I pulled up a chair in front of them tape recorder in hand, feeling as if I was facing a firing squad. She was awkward, suspicious, her answers brief to the point of monosyllabic. She seemed to have no interest in talking about her life but also, and more depressingly, her music. As the interview ground on, desperate to ignite her interest, I asked about the two albums she had made with Curtis Mayfield in the Seventies, Almighty
Fire and Sparkle – wonderful records, made at a time when her sparkle was actually threatening to fade and her music descend into formula. She shrugged.
They were, she said, making no attempt to disguise the boredom in her voice, “just records...” After little more than 20 minutes of this excruciating stuff, and having determined that she spent much of her time cooking and watching television soap operas, to my eternal regret, I abandoned the interview, frustrated, disappointed but also deeply saddened. Aretha was the Queen, and I idolised her.
At that time she was on the brink of a revival in her fortunes, that would come when, after 19 years, and she celebrated her first platinum-selling album in 1985 with Who’s Zoomin’

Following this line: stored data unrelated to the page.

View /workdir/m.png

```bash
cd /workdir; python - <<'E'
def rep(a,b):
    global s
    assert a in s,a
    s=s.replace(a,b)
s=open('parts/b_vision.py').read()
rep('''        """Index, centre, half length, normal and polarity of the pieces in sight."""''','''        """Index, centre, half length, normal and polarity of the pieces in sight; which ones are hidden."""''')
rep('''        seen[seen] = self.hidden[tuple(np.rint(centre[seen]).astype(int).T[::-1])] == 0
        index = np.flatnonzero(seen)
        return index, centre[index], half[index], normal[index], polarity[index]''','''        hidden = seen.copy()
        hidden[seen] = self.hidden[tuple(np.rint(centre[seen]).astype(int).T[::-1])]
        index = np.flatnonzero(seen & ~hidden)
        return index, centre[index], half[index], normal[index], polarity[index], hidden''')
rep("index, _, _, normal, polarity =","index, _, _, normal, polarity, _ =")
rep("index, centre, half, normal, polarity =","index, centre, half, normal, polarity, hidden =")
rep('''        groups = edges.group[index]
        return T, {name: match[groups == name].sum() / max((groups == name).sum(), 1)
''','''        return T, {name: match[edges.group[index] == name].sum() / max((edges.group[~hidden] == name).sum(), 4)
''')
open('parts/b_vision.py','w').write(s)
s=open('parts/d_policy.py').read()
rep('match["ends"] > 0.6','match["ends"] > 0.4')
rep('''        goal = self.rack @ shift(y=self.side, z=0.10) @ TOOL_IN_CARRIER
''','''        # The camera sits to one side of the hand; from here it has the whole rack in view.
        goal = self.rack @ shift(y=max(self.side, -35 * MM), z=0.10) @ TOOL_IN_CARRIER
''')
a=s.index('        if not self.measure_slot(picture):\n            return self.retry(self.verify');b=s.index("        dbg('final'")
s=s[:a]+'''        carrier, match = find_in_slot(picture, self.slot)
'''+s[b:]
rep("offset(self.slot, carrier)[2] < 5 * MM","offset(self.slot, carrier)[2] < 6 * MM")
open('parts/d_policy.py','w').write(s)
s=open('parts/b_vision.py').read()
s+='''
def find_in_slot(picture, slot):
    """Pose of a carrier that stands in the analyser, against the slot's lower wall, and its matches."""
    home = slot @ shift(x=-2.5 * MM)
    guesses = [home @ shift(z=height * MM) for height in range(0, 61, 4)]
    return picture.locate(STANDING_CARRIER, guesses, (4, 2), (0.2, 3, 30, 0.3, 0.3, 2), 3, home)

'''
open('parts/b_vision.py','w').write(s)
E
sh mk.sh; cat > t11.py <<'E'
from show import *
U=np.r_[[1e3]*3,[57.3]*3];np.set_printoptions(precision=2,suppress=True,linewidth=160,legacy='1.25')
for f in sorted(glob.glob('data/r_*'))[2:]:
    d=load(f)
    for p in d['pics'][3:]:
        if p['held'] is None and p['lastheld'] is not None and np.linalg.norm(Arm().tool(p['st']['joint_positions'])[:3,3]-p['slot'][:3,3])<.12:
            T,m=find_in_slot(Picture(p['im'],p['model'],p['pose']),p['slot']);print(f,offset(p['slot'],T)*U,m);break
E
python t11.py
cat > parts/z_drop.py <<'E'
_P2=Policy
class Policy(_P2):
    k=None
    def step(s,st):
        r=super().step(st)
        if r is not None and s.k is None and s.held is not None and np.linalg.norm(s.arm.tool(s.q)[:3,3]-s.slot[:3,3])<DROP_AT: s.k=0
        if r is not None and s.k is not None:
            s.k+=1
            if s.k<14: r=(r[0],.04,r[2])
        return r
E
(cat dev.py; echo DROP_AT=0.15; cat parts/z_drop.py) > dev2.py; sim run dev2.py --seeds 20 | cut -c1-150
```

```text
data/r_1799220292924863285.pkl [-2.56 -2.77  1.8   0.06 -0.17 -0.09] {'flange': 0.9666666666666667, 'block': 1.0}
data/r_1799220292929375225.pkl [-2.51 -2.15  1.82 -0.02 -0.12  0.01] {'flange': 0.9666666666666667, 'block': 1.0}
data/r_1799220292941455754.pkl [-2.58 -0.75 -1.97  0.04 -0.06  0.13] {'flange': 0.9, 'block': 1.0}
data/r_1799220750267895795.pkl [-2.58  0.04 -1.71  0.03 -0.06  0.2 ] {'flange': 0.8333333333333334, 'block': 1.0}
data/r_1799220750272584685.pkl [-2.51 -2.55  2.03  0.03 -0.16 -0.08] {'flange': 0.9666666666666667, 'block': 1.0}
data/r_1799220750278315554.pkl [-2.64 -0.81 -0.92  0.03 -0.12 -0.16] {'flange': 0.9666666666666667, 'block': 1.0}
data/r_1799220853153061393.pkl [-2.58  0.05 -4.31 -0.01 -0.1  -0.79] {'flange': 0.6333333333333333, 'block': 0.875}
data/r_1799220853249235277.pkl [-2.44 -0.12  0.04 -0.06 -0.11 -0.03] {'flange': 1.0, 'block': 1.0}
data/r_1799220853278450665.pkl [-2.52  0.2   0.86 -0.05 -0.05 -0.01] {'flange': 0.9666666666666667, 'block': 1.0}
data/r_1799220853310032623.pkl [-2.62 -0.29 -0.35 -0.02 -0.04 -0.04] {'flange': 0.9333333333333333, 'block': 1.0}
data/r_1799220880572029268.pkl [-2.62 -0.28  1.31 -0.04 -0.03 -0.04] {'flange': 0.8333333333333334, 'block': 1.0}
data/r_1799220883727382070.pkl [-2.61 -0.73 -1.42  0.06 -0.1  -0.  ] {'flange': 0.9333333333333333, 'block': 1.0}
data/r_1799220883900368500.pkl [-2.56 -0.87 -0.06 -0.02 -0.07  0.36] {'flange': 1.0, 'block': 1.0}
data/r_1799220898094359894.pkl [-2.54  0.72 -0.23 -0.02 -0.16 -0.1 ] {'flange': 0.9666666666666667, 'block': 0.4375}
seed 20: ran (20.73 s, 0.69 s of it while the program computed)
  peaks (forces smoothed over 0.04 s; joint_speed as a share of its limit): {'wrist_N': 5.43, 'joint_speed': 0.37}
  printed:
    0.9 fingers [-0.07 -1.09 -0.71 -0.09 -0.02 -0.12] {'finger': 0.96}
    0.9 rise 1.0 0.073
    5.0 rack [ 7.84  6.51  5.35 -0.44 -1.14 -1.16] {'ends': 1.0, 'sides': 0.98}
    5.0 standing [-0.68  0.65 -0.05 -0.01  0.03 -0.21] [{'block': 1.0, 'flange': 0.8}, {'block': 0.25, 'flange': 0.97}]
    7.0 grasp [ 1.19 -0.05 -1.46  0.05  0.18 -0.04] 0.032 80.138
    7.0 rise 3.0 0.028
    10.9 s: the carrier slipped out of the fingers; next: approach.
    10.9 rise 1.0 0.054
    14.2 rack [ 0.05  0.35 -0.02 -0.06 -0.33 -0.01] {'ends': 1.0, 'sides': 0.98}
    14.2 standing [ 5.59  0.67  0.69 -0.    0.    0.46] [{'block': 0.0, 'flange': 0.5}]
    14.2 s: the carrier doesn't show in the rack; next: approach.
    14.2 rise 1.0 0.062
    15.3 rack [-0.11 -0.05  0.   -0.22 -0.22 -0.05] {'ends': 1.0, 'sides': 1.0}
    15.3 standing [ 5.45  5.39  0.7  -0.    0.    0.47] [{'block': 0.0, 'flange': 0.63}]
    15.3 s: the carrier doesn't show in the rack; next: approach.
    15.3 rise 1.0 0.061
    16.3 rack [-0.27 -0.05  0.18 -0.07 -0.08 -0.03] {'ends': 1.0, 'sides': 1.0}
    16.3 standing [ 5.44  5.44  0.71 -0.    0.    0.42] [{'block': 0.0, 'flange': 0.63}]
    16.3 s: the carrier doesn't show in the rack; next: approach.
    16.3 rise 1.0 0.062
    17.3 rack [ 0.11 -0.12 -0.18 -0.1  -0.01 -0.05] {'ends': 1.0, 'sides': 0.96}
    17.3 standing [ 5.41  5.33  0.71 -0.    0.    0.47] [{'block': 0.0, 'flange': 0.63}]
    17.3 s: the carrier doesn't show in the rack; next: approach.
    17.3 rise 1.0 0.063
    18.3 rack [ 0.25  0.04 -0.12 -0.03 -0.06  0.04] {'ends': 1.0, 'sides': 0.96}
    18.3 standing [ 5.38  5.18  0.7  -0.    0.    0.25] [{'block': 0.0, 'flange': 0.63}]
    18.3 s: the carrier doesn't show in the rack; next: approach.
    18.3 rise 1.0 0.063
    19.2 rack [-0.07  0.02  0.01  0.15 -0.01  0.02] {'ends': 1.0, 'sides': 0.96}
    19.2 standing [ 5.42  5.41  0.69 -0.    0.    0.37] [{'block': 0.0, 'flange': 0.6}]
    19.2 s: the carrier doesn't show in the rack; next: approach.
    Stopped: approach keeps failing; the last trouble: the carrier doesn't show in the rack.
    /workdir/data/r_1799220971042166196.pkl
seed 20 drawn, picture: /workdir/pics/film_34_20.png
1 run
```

Who? But consistency always eluded
her.
She fought constant battles, with her weight, her drinking and agoraphobia, which kept her confined to her home for months at a time. She failed to show up for recording sessions, cancelled concerts, often at the last minute and with no explanation, short-changing her audience when she did turn up with perfunctory performances, where hits would be dismissed in hasty medleys and show tunes and schmaltz given the high five.
Biographies and accounts of her life depict her as small-minded and mean-spirited, deeply insecure and jealous of others’ success. None of this matters – at least to me. It is not necessary for geniuses to be nice people too, although we would wish them to be happy.
But even that, one feels, escaped Franklin. Her unhappy life was the weight she carried, but also the grist of her genius.
Her sister Erma once said that it was Aretha’s lot to channel “more emotion than one human being could bear”. It was also her gift to the world.